Um novo aplicativo de mototáxi, chamado Rotax Mobili, foi descoberto operando sob o controle das facções criminosas Comando Vermelho e Amigos dos Amigos no Rio de Janeiro. O serviço, que funcionou por três meses, cobrava tarifas abusivas, chegando a custar até o dobro do valor de plataformas regulares. Durante investigações, a Polícia Civil constatou que uma corrida entre a Avenida Rio Branco e a Rua da Assembleia custava R$ 35,90 no app do crime, enquanto o mesmo trajeto em um aplicativo regular custaria apenas R$ 15,96.

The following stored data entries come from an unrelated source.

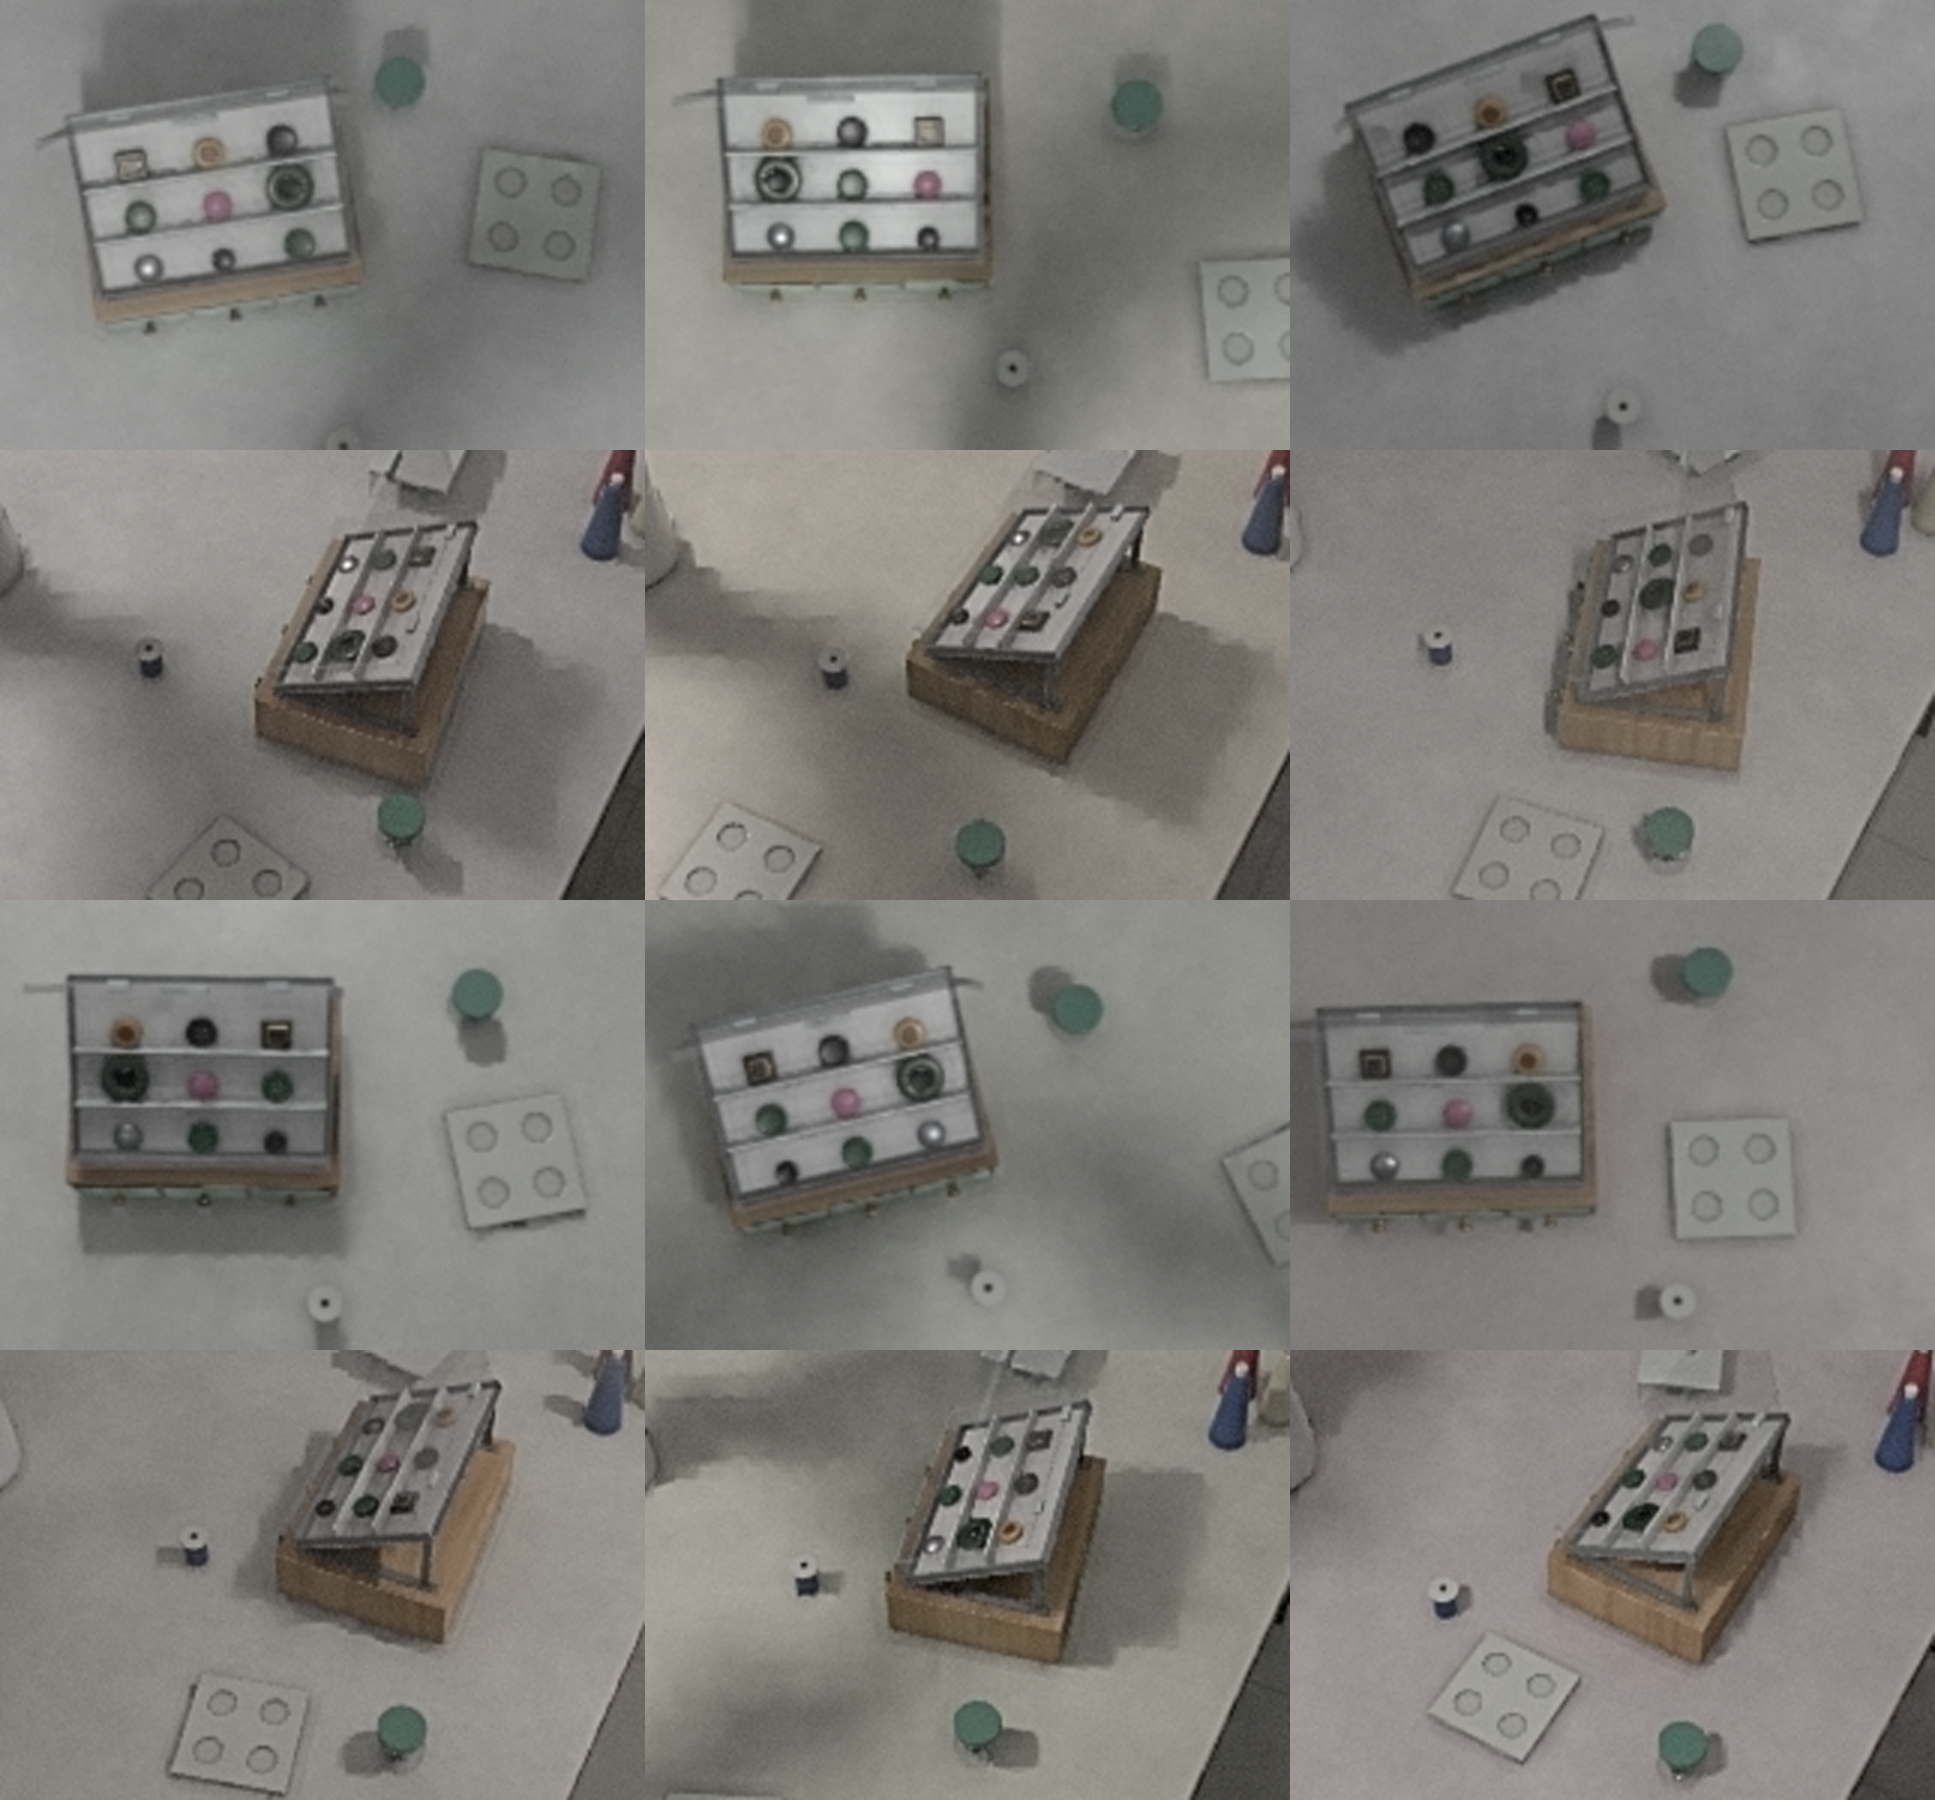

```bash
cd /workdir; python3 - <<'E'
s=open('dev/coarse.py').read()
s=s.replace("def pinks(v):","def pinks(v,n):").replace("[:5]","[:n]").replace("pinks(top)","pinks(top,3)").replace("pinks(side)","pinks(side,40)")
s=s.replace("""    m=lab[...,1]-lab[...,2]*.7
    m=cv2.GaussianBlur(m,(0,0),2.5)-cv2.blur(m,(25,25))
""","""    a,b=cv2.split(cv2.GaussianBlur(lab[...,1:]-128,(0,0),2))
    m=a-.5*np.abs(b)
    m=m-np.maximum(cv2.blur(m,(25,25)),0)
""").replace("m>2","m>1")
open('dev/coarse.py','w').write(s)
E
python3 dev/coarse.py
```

Os mototaxistas que se cadastraram no Rotax Mobili eram obrigados a repassar de 20% a 30% do valor das corridas para as facções, além de uma taxa mensal. O aplicativo, que arrecadava cerca de R$ 1 milhão por mês, foi banido das lojas Google Play e Apple Store há um mês, mas durante sua operação, impediu o funcionamento de serviços regulares nas áreas dominadas, forçando os moradores a utilizá-lo.

Coação e Controle

Cerca de 300 mototaxistas foram coagidos a se cadastrar e trabalhar exclusivamente para o Rotax Mobili. Os criminosos também ameaçavam os moradores para que utilizassem o serviço, com mensagens em grupos de WhatsApp deixando claro que não respeitar as regras poderia ter consequências graves. O aplicativo foi desenvolvido após uma reunião entre líderes das facções, visando expandir o controle sobre o transporte alternativo na Zona Oeste e, futuramente, na Rocinha.

O delegado titular da 34ª DP (Bangu), Alexandre Netto, destacou que a criação do aplicativo não se limitava a uma questão financeira, mas também visava o controle da mobilidade urbana. “É definir quem pode entrar, quem pode sair e para onde vai”, afirmou Netto, evidenciando a gravidade da situação.